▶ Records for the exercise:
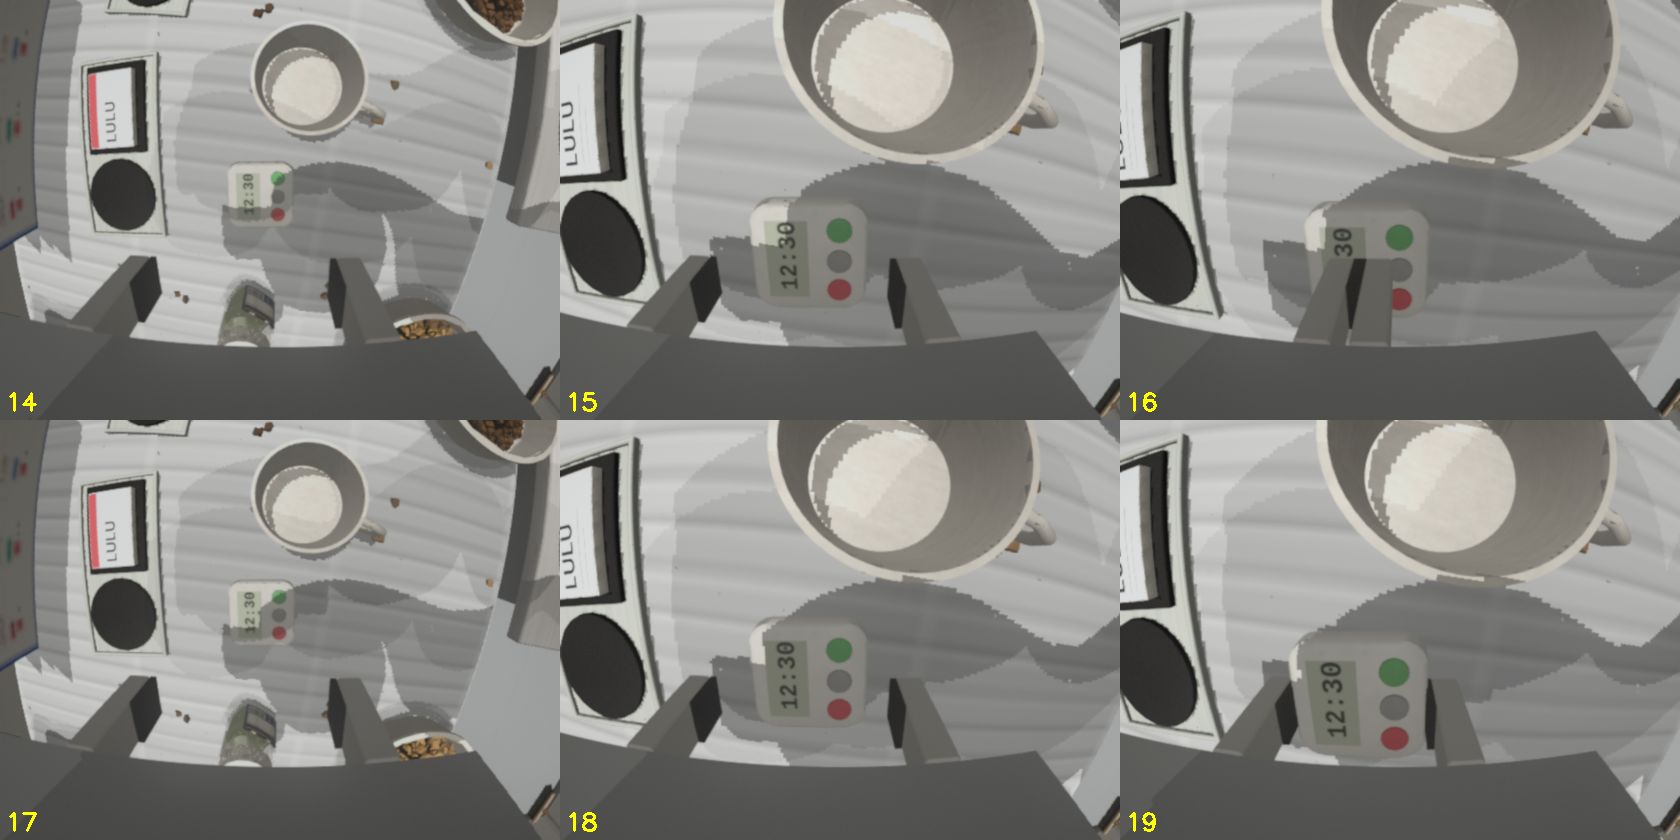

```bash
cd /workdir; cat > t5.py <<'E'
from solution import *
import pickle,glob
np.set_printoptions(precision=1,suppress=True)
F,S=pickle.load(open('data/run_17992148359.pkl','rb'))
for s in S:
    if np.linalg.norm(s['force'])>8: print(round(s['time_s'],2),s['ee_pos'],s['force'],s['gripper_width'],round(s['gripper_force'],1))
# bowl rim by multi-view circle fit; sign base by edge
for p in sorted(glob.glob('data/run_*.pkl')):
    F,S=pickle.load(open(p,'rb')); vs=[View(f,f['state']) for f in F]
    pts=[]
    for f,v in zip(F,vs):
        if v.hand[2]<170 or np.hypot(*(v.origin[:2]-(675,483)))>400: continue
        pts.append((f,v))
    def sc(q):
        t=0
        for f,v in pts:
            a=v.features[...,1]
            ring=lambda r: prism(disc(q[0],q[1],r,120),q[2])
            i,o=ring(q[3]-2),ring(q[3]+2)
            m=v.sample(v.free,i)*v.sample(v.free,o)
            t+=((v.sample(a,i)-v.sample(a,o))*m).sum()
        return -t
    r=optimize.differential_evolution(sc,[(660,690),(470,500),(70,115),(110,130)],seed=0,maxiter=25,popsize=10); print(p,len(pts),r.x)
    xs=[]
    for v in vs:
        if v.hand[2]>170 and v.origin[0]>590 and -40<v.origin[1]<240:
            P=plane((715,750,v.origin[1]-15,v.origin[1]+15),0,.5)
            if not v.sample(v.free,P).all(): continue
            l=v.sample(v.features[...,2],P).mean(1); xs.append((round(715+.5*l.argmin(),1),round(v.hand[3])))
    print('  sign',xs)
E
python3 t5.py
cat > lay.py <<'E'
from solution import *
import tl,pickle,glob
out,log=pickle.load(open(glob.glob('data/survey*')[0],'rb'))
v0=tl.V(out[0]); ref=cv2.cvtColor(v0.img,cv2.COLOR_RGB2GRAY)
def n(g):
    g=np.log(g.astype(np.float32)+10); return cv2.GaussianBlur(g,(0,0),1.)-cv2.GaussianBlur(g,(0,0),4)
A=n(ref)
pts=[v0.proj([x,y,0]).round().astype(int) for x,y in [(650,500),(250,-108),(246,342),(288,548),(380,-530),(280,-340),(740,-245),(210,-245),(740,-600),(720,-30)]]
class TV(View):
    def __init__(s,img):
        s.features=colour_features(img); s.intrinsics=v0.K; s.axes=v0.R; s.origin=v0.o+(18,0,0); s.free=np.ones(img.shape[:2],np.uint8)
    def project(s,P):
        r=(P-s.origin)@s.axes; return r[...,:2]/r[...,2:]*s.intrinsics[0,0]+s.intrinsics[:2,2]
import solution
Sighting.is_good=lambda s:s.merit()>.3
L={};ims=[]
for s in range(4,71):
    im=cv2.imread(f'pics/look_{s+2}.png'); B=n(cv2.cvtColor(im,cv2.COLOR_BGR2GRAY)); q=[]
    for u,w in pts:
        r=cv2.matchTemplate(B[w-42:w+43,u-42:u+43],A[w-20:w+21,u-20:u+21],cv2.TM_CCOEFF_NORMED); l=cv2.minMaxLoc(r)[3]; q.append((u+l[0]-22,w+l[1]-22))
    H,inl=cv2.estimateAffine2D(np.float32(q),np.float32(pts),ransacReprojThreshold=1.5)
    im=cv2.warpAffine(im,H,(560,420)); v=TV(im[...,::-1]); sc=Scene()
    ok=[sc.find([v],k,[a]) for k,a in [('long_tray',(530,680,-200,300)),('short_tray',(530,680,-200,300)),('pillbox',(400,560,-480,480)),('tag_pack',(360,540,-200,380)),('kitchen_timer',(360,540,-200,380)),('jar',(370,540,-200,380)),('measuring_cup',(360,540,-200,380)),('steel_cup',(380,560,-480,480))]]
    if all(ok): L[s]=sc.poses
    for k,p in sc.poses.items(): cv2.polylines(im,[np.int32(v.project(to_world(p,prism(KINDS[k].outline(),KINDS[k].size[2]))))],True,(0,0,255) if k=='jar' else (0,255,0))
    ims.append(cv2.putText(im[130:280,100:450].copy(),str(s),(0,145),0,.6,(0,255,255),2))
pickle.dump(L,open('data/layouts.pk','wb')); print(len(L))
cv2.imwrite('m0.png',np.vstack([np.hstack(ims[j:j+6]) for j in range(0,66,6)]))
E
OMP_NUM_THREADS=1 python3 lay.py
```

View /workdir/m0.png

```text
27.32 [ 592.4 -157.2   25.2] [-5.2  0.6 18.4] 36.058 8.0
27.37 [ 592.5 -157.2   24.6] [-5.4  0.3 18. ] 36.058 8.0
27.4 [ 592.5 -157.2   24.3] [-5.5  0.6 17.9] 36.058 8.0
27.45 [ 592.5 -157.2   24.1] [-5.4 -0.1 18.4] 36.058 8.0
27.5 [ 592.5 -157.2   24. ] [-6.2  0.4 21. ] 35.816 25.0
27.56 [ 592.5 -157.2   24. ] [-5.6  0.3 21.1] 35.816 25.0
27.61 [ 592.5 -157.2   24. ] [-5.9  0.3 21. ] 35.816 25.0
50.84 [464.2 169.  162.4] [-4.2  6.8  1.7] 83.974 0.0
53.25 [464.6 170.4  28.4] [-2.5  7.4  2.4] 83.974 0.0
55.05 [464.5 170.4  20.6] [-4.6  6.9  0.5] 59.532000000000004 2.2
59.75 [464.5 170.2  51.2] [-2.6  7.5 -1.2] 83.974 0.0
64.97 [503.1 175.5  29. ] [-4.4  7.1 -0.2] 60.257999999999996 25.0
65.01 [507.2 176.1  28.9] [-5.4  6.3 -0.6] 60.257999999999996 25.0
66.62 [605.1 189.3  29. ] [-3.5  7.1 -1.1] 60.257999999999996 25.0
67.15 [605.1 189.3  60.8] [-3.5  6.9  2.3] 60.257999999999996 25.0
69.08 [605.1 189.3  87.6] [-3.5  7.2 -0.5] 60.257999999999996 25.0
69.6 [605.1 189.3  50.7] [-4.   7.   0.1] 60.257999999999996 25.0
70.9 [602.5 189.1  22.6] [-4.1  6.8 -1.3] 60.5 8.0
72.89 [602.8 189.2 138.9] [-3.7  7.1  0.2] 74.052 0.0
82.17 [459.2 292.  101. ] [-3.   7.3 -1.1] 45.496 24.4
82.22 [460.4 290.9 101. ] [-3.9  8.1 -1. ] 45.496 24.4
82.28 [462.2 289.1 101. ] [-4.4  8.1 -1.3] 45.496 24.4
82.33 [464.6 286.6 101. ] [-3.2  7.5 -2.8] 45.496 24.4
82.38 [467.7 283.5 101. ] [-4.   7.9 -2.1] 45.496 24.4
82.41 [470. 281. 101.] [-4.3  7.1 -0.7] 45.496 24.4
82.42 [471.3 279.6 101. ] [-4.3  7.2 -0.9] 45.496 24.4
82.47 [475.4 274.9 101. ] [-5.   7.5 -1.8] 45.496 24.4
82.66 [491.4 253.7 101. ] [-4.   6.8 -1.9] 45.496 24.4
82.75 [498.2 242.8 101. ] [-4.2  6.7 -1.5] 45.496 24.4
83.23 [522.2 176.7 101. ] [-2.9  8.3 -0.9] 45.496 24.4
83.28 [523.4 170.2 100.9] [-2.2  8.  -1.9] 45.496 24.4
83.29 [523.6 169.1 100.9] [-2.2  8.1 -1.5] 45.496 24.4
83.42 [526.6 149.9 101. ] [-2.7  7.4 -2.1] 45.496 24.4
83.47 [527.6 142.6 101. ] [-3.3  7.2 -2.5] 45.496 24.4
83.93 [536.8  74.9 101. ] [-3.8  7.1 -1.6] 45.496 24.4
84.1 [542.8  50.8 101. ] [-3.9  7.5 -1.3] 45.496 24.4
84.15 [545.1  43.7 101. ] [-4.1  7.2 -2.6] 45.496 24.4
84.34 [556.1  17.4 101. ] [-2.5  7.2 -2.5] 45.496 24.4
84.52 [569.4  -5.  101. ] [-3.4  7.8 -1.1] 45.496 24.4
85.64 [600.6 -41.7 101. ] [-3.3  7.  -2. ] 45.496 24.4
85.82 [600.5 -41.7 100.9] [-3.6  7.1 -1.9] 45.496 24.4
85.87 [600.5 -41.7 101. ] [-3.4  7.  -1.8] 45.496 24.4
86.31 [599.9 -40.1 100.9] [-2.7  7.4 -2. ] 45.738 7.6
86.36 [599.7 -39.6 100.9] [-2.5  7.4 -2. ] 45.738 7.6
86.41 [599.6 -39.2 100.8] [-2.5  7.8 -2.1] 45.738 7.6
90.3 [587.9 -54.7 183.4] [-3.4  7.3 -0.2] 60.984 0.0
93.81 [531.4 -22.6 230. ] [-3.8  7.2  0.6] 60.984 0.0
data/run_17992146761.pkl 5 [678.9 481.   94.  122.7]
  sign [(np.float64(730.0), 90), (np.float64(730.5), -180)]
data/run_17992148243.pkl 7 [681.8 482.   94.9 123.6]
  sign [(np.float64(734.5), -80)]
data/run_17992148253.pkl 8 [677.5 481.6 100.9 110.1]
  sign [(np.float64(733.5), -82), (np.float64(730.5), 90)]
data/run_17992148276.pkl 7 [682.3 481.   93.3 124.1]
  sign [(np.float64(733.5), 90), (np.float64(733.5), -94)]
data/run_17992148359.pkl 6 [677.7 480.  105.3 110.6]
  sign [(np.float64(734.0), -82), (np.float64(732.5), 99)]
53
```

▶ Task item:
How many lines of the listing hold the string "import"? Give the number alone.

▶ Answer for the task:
5